The Unified Theory of Food Investing for Tech VCs

One of the aspects of running a venture fund that I am most excited about is turning over rocks that other VCs might not. I'm less likely to get excited about the next big photo sharing app coming out of YC, and more into going "where no VC has gone before."

Whatever I do, it needs to be in big enough spaces. What are the biggest opportunities?  To be really basic about it, everyone on the planet eats, sleeps, and poops--so you could start there. I don't think that there's much of an investable ecosystem around poop unless you're doing biofuels or chemicals around environmental remediation. Cross that off for most non-scientific tech VCs.

What about sleep? Well, I actually think this is a major category. It's absolutely no surprise to me that Sleep Cycle is one of the top paid apps. Everyone needs more sleep, and they're spending billions in drugs and expensive mattresses to get it. I'd love to see more done here.

What about food?

Well, there's no shortage of apps dedicated to helping me find the best restaurant, but that pretty much only covers city dwellers that don't have kids--a small percentage of the world in the grand scheme of things as opposed to just "people who eat."

So how do you get into all other aspects of our eating of you're looking for a monster play?

The category is called food systems and it is huge. The industries involved in getting food literally from farm to table is enormous--bigger than most areas tech VCs are investing in now.  One of the key trends in food systems?  It's actually quite simple:

The distance from where my food is grown to where I eat it must shrink.

That's kind of it in a nutshell.  We simply can no longer afford to centralize all our farming to just a few overplanted areas, depleating the soil of nutrients, and then shipping that vacous food all over the world at a huge carbon footprint expense.  Even things like increasing yield are most applicable to difficult to farm areas that are nearer to lots of people. 

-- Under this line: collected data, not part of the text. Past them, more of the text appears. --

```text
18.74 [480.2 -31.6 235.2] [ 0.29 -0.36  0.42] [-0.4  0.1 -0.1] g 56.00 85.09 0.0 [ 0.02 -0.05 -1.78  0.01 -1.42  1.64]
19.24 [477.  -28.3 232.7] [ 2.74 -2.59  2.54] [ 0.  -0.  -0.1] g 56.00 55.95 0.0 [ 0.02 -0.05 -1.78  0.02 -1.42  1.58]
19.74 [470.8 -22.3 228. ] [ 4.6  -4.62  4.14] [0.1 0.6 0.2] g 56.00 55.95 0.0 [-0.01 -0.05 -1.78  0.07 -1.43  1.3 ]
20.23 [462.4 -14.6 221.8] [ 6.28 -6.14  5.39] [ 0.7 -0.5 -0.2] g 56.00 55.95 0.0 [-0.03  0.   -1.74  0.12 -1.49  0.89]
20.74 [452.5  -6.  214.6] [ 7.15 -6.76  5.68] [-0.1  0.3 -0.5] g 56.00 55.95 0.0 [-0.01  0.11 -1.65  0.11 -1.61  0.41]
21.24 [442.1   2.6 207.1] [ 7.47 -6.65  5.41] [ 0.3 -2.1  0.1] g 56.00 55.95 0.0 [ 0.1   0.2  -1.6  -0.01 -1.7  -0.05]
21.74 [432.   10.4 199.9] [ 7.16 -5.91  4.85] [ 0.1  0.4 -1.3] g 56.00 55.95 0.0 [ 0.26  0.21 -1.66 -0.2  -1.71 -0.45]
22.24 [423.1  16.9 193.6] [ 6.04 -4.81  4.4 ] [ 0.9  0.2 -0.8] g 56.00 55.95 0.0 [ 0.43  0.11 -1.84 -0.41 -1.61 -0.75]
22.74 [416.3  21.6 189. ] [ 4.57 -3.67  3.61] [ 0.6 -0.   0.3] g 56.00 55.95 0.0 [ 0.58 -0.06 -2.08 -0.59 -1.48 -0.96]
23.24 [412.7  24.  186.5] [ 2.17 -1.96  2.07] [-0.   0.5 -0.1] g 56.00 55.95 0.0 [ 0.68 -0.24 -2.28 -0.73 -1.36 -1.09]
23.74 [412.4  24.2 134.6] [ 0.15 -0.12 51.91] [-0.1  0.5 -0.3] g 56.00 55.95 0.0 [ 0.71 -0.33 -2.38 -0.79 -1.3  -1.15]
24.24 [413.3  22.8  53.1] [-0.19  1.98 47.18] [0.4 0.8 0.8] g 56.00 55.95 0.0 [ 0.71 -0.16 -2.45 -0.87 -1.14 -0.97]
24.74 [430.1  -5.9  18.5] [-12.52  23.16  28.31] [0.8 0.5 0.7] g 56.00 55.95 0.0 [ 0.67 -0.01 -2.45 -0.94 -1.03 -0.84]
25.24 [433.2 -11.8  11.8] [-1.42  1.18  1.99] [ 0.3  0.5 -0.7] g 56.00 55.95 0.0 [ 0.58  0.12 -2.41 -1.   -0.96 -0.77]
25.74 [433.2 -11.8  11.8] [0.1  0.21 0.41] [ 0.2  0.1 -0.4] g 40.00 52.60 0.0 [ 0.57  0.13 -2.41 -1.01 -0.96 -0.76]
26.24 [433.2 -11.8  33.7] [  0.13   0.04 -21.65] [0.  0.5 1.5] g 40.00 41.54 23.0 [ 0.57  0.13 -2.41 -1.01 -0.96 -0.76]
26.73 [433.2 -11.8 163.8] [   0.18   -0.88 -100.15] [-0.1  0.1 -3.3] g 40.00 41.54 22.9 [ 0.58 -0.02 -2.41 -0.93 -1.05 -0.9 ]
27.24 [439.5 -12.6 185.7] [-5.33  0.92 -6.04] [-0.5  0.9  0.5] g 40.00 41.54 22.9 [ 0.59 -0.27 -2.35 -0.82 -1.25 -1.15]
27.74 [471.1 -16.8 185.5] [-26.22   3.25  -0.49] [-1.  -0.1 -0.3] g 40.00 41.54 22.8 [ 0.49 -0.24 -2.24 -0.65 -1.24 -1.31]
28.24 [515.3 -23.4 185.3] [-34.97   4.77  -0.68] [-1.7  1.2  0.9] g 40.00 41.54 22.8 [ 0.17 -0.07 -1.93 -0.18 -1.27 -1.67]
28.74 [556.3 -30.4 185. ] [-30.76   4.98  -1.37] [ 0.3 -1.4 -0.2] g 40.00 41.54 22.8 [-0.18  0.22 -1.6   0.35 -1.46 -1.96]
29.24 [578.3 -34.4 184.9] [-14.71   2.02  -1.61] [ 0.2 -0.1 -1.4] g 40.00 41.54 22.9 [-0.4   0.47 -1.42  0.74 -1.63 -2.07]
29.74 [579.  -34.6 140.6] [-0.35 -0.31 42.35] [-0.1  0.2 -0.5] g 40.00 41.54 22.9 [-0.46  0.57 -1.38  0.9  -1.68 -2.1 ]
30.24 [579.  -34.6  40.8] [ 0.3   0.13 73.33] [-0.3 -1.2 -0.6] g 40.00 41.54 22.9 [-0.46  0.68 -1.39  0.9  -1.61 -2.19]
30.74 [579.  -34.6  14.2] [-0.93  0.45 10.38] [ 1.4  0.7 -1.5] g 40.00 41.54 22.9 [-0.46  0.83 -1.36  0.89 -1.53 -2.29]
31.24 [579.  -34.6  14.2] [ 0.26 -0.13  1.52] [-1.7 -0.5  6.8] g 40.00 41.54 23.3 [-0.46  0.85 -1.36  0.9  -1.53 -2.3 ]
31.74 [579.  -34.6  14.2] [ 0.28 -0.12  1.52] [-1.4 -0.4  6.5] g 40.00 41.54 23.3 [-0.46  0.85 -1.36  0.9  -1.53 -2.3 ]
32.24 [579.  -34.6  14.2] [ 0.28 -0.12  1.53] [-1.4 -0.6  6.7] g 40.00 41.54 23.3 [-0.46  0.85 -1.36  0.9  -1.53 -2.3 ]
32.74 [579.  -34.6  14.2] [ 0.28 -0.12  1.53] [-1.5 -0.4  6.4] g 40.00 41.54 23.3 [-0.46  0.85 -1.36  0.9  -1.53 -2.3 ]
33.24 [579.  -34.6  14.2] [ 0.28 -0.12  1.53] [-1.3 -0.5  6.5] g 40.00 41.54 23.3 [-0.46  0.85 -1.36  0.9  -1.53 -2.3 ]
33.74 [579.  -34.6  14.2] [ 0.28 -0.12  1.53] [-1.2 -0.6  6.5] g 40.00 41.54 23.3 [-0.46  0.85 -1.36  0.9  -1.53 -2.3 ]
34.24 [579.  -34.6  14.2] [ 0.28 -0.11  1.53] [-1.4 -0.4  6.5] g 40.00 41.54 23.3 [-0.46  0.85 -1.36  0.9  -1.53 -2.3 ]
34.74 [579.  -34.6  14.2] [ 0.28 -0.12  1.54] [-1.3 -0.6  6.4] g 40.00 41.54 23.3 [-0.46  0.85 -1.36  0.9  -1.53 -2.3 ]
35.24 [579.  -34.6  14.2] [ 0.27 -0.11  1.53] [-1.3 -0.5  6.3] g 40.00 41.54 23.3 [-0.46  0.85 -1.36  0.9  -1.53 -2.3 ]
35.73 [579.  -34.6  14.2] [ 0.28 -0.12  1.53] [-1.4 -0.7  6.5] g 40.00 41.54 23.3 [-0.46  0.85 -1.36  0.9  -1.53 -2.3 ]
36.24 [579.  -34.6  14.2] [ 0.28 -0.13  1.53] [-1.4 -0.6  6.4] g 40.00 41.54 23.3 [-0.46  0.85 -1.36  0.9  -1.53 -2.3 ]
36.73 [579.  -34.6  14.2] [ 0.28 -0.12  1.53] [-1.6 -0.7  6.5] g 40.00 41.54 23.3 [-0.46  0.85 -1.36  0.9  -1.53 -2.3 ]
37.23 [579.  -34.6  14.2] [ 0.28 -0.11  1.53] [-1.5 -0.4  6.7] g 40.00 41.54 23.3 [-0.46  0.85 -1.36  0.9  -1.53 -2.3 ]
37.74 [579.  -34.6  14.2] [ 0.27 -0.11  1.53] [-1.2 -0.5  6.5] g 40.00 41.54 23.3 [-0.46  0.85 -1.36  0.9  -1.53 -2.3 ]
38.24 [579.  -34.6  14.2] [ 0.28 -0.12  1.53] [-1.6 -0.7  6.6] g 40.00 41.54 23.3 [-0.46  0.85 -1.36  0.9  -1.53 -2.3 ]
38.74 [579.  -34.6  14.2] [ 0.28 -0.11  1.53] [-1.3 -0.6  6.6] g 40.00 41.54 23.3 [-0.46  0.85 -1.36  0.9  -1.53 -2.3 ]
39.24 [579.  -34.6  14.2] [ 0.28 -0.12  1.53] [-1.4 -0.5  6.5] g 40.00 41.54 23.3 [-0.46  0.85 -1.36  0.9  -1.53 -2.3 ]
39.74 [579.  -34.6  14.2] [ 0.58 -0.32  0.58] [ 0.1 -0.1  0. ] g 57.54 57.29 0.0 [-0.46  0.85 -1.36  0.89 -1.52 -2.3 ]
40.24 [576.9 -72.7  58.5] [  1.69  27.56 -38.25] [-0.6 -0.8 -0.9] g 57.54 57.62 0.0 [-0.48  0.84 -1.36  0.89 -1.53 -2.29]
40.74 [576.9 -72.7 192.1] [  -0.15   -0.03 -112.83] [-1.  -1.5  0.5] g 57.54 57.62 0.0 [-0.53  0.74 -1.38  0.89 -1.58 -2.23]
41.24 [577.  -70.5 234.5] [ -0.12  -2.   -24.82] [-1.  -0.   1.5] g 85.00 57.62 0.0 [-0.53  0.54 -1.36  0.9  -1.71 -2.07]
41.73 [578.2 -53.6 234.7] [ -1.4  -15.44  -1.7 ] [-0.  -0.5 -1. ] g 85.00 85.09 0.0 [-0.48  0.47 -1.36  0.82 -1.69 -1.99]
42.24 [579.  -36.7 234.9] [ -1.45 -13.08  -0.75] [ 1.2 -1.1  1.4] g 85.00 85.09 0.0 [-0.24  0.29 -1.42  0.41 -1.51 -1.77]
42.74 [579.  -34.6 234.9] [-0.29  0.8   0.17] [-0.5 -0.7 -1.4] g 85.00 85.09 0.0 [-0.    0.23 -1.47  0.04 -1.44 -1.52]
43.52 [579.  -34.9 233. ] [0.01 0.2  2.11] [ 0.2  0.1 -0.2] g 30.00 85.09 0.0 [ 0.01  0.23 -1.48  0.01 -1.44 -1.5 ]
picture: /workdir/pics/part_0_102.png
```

There will undoubtedly not be a single solution, but many, enabling everyone, in the next five years, to decrease their farm to table distance.  We simply have to.  It's not clear that we can reverse climate change, but we can't have water creeping up our shores a foot in the next decade or two.

That shift towards more local sourcing is going to happen in a number of ways.  CSAs and other forms of member organizations will enable local farms to create more economically viable models.  That's why Sherbrooke and Benchmark just put $8mm into Farmingo, to support these food communities via social software.  Plovgh is working on something similar as well.

Even if you're not a part of a food community, you could be buying a lot more local than you think.  Brightfarms, which got $4mm in venture capital, sets up indoor farms inside your local supermarket or on rooftops.  They're building the largest rooftop farm right here in Brooklyn.

What about in your own backyard?  BKFarmyards will let you trade your backyard space for a share in a local CSA happening on your own property which they teach you how to farm.

Windowfarms will put the power of growing--and connecting to a social community of 40,000 strong--right in your home.  Their indoor food systems had a hugely successful Kickstarter and will top those sales before the year is out--and that's even before their social community has even hit its 1.0 version.  I like to think of Windowfarms as "Makerbot for food", because you've got a physical object that makes things, connected to an information sharing community.

Will any of these models be the single solution to our food sourcing issues?  No. 

Will they all be part of a movement to get a lot more conscious about our own ecological footprints, where our food comes from, and it's quality?  Absolutely. 

This is a titanic shift--think PC, mobile...  like, landscape changing, literally.  Think about what our urban landscapes will look like when we're striving to cover every inch of rooftop with something that grows--and what kinds of technologies, businesses and jobs that will create.

I think the key to getting tech investors over the hump on a lot of these opportunities is seeing them for what they are--not "food" investments, but just applied technology models--SaaS, Social Commerce, etc.  An investor in Farmingo is investing in commerce.  A Brightfarms investor is counting on economics and sales cycles that will look enterprisey.  Windowfarms?  It's not about the plants--it's about social commerce.  You buy a tower, connect it to a community, now others want it.  You grow dino kale and others see your progress with it, now other people want it, too.

I'd love to hear from more investors that see food systems as an opportunity or want to know more about it--or just people who are bored investing in yet another photo sharing app.